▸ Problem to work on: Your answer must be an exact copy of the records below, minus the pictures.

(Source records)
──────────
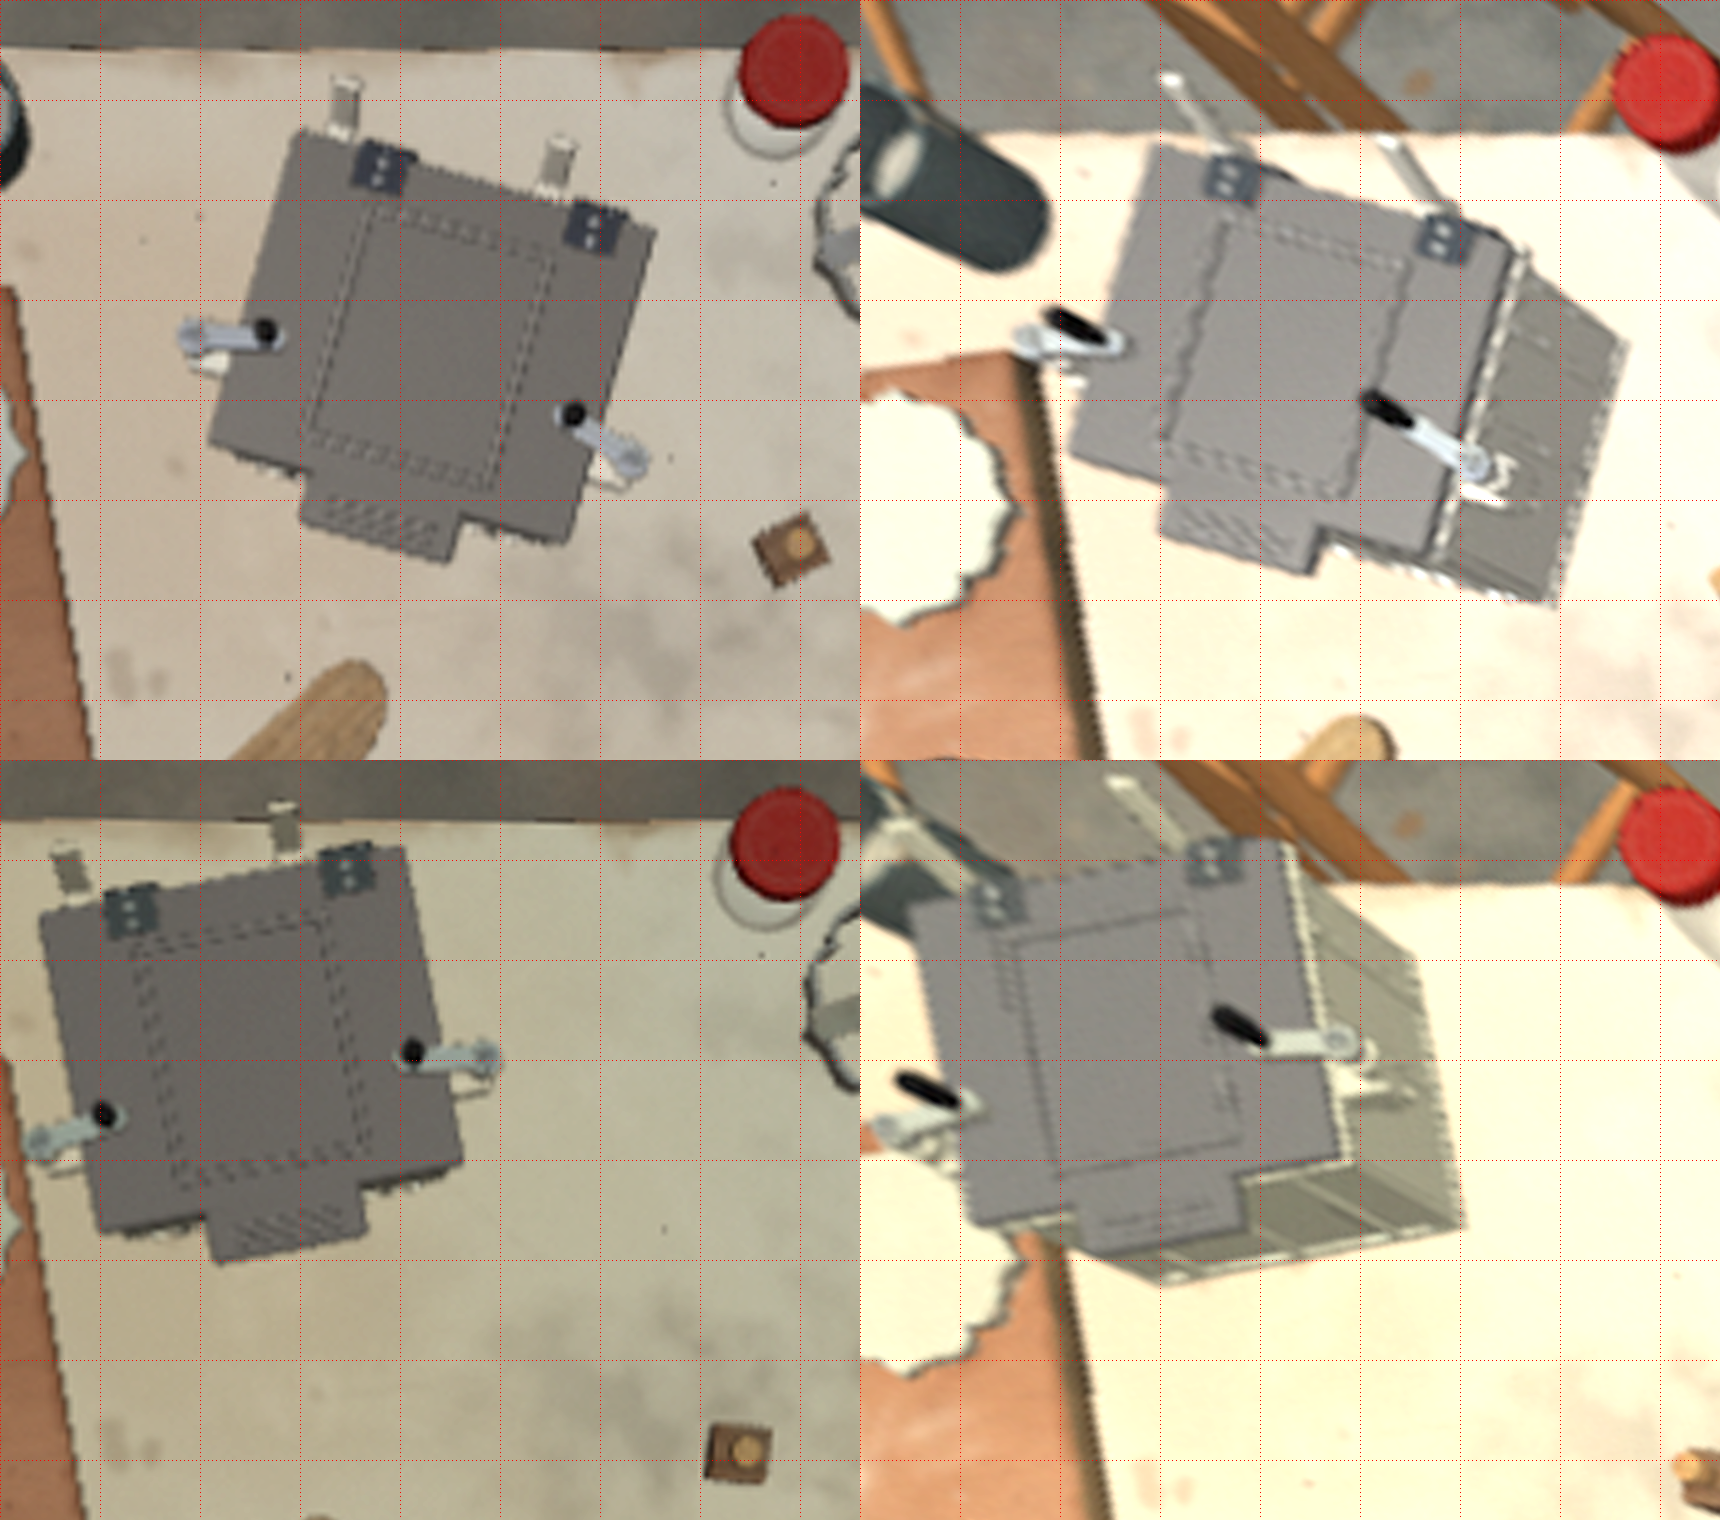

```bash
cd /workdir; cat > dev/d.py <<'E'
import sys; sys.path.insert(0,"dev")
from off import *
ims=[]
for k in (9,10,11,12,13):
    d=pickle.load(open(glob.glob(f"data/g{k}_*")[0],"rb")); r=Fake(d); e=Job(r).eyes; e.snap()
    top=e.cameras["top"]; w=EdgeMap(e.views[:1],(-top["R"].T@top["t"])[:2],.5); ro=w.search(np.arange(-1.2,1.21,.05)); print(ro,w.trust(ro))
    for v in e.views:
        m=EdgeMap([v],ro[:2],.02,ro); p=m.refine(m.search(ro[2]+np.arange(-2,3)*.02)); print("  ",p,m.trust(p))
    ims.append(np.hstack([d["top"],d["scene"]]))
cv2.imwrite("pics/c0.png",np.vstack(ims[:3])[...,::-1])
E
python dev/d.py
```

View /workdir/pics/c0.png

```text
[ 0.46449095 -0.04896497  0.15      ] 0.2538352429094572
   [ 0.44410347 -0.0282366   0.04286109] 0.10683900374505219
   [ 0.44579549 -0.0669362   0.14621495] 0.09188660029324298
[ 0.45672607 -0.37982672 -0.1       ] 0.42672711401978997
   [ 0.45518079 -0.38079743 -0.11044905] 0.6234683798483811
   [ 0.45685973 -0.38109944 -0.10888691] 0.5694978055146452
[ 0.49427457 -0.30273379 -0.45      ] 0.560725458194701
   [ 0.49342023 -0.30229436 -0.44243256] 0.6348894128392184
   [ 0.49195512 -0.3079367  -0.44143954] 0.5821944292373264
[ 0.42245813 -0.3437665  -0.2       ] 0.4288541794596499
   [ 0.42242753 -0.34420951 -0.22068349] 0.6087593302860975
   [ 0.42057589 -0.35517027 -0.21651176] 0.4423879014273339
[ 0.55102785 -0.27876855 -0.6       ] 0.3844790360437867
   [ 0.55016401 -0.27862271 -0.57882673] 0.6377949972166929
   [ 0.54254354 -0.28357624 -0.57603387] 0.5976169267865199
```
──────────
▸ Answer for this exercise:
```bash
cd /workdir; cat > dev/d.py <<'E'
import sys; sys.path.insert(0,"dev")
from off import *
ims=[]
for k in (9,10,11,12,13):
    d=pickle.load(open(glob.glob(f"data/g{k}_*")[0],"rb")); r=Fake(d); e=Job(r).eyes; e.snap()
    top=e.cameras["top"]; w=EdgeMap(e.views[:1],(-top["R"].T@top["t"])[:2],.5); ro=w.search(np.arange(-1.2,1.21,.05)); print(ro,w.trust(ro))
    for v in e.views:
        m=EdgeMap([v],ro[:2],.02,ro); p=m.refine(m.search(ro[2]+np.arange(-2,3)*.02)); print("  ",p,m.trust(p))
    ims.append(np.hstack([d["top"],d["scene"]]))
cv2.imwrite("pics/c0.png",np.vstack(ims[:3])[...,::-1])
E
python dev/d.py
```

View /workdir/pics/c0.png

```text
[ 0.46449095 -0.04896497  0.15      ] 0.2538352429094572
   [ 0.44410347 -0.0282366   0.04286109] 0.10683900374505219
   [ 0.44579549 -0.0669362   0.14621495] 0.09188660029324298
[ 0.45672607 -0.37982672 -0.1       ] 0.42672711401978997
   [ 0.45518079 -0.38079743 -0.11044905] 0.6234683798483811
   [ 0.45685973 -0.38109944 -0.10888691] 0.5694978055146452
[ 0.49427457 -0.30273379 -0.45      ] 0.560725458194701
   [ 0.49342023 -0.30229436 -0.44243256] 0.6348894128392184
   [ 0.49195512 -0.3079367  -0.44143954] 0.5821944292373264
[ 0.42245813 -0.3437665  -0.2       ] 0.4288541794596499
   [ 0.42242753 -0.34420951 -0.22068349] 0.6087593302860975
   [ 0.42057589 -0.35517027 -0.21651176] 0.4423879014273339
[ 0.55102785 -0.27876855 -0.6       ] 0.3844790360437867
   [ 0.55016401 -0.27862271 -0.57882673] 0.6377949972166929
   [ 0.54254354 -0.28357624 -0.57603387] 0.5976169267865199
```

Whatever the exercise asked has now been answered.